Survey Methodology
A method for estimating the effect of classification errors on statistics for two domains
by Yanzhe Li, Sander Scholtus and Arnout van DeldenNote 1
- Release date: January 3, 2024
Abstract
Being able to quantify the accuracy (bias, variance) of published output is crucial in official statistics. Output in official statistics is nearly always divided into subpopulations according to some classification variable, such as mean income by categories of educational level. Such output is also referred to as domain statistics. In the current paper, we limit ourselves to binary classification variables. In practice, misclassifications occur and these contribute to the bias and variance of domain statistics. Existing analytical and numerical methods to estimate this effect have two disadvantages. The first disadvantage is that they require that the misclassification probabilities are known beforehand and the second is that the bias and variance estimates are biased themselves. In the current paper we present a new method, a Gaussian mixture model estimated by an Expectation-Maximisation (EM) algorithm combined with a bootstrap, referred to as the EM bootstrap method. This new method does not require that the misclassification probabilities are known beforehand, although it is more efficient when a small audit sample is used that yields a starting value for the misclassification probabilities in the EM algorithm. We compared the performance of the new method with currently available numerical methods: the bootstrap method and the SIMEX method. Previous research has shown that for non-linear parameters the bootstrap outperforms the analytical expressions. For nearly all conditions tested, the bias and variance estimates that are obtained by the EM bootstrap method are closer to their true values than those obtained by the bootstrap and SIMEX methods. We end this paper by discussing the results and possible future extensions of the method.
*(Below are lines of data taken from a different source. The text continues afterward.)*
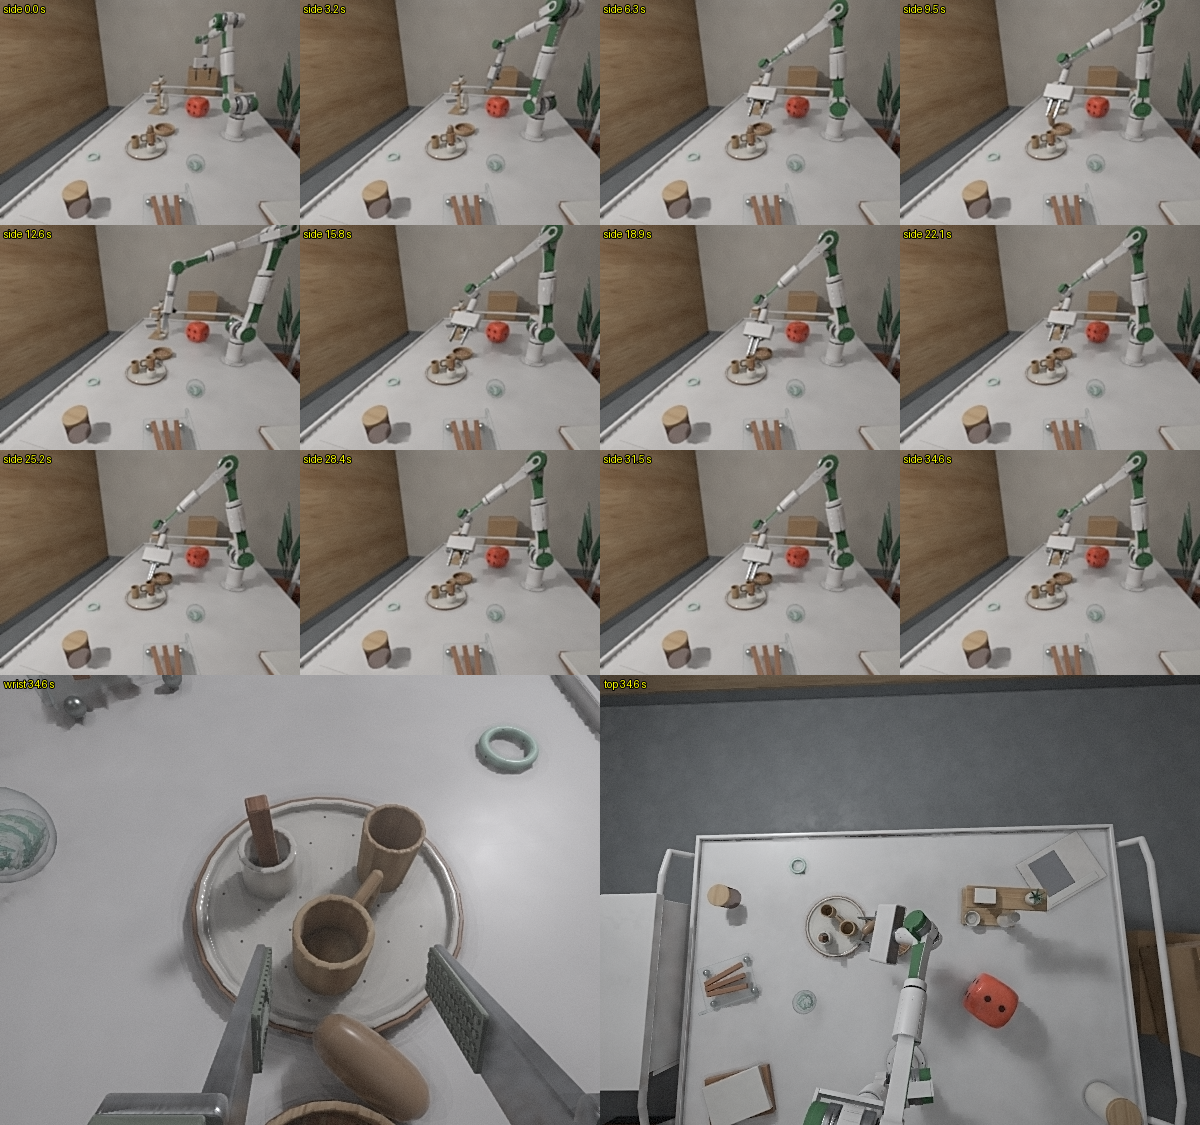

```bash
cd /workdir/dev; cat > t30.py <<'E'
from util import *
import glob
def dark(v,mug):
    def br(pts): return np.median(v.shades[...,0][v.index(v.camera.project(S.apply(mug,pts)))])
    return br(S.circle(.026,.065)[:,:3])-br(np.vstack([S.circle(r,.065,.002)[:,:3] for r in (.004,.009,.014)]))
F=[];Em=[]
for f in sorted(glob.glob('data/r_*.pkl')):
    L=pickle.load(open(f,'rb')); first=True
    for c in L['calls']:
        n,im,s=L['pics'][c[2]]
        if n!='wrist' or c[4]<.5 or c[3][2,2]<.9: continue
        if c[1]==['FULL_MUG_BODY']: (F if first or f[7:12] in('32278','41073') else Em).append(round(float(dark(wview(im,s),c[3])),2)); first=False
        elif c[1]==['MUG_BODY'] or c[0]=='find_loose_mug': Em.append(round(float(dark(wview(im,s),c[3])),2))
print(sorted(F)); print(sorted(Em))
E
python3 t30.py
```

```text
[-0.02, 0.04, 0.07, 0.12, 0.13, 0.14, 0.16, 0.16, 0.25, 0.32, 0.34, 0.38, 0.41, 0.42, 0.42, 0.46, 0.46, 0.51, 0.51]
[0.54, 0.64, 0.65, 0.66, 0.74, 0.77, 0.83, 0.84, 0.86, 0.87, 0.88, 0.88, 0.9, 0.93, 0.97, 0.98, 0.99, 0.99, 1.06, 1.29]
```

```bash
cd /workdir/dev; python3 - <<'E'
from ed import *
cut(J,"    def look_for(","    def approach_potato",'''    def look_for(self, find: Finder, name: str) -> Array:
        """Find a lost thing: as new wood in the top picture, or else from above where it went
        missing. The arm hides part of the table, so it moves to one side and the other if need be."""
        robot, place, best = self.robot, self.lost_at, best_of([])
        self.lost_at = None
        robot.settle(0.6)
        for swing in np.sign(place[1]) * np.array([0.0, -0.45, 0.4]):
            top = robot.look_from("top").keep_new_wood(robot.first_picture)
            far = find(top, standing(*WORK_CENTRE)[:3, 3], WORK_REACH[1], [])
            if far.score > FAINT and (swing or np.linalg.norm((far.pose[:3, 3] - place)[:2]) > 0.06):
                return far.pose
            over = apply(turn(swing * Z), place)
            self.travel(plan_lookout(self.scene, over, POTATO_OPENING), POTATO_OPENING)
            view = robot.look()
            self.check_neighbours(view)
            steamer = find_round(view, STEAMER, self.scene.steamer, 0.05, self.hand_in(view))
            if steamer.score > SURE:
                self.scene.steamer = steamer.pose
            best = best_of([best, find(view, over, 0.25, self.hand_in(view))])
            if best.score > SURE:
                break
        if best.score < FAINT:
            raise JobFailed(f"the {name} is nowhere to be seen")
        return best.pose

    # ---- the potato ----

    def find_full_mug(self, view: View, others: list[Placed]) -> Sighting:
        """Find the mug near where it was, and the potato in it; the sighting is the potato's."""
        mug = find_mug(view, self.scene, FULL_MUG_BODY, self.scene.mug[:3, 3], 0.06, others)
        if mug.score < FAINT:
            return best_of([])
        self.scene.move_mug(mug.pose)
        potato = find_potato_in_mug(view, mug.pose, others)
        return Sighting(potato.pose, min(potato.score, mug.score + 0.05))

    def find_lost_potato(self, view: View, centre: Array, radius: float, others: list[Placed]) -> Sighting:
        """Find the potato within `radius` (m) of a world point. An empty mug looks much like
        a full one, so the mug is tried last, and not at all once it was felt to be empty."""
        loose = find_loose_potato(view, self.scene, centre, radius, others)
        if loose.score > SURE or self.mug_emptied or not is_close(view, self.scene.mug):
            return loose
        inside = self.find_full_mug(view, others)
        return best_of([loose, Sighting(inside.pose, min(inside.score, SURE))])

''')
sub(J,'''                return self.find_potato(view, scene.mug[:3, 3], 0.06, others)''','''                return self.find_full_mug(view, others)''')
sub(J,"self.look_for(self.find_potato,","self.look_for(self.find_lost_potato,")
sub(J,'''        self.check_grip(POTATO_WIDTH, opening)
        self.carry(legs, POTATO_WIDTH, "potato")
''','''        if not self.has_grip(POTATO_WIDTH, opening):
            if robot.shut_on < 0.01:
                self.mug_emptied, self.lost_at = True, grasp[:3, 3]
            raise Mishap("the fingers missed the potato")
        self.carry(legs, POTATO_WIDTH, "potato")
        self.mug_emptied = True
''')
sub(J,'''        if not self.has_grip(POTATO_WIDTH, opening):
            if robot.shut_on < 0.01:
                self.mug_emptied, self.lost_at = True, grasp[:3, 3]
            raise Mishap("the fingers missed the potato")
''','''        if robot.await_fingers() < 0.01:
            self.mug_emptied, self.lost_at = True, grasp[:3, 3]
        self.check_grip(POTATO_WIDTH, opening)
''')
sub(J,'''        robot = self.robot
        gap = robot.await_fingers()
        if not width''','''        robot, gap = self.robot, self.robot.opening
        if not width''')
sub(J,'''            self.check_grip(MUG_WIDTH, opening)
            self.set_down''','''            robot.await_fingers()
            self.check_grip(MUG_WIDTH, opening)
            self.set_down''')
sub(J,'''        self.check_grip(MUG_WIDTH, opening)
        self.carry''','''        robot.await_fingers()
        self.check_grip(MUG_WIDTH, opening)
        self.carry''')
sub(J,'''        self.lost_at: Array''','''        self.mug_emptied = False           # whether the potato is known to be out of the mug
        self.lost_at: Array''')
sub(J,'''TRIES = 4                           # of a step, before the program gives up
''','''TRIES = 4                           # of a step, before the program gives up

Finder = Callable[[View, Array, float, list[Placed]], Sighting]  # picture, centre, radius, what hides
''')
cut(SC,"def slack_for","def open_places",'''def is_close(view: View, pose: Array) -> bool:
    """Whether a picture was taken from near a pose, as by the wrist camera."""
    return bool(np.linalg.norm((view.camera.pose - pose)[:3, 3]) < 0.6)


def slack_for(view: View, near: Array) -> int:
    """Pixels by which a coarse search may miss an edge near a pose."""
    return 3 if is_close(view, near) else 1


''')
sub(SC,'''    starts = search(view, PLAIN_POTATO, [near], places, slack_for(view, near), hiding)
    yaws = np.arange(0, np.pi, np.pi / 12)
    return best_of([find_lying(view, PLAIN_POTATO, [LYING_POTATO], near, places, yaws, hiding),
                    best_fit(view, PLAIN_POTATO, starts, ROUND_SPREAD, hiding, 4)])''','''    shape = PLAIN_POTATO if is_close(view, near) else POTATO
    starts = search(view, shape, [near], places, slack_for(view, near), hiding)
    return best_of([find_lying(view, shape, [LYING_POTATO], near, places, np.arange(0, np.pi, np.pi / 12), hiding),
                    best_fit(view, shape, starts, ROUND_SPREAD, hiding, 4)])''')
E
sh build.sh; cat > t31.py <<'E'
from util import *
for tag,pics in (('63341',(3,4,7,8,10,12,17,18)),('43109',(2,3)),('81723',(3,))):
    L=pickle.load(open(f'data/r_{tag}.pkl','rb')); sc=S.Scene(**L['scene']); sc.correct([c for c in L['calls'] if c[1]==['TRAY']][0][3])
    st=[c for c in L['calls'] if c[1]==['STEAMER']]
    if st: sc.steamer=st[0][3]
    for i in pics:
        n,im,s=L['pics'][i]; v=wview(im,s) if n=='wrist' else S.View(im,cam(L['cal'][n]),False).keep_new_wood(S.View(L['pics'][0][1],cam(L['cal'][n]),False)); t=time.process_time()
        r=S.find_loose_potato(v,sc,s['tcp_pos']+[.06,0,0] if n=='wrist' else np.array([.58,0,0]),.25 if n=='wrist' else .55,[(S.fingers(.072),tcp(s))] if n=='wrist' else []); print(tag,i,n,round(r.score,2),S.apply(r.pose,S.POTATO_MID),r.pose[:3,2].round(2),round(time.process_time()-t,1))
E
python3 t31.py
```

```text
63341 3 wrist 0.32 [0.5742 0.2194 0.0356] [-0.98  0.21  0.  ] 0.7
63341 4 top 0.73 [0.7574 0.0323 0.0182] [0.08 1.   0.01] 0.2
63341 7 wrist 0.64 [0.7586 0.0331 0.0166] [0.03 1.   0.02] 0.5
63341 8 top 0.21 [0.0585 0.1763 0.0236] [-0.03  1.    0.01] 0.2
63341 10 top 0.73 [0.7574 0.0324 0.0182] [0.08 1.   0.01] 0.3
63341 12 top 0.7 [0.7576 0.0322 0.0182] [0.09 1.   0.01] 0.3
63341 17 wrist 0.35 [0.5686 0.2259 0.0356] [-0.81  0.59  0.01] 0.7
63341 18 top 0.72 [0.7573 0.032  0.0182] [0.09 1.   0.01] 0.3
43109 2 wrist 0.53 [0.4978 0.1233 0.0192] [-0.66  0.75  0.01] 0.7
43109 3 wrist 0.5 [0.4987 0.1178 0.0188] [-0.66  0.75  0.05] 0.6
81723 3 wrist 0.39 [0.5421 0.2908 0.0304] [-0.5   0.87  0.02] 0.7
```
Key Words: Bias; Variance; Misclassification; Binary classifier; Gaussian mixture model; EM algorithm.
Table of contents
- Section 1. Introduction
- Section 2. Methodology
- Section 3. Simulation study
- Section 4. Case study
- Section 5. Discussion
- Acknowledgements
- Appendix
- References
How to cite
Li, Y., Scholtus, S. and van Delden, A. (2023). A method for estimating the effect of classification errors on statistics for two domains. Survey Methodology, Statistics Canada, Catalogue No. 12‑001‑X, Vol. 49, No. 2. Paper available at http://www.statcan.gc.ca/pub/12-001-x/2023002/article/00002-eng.htm.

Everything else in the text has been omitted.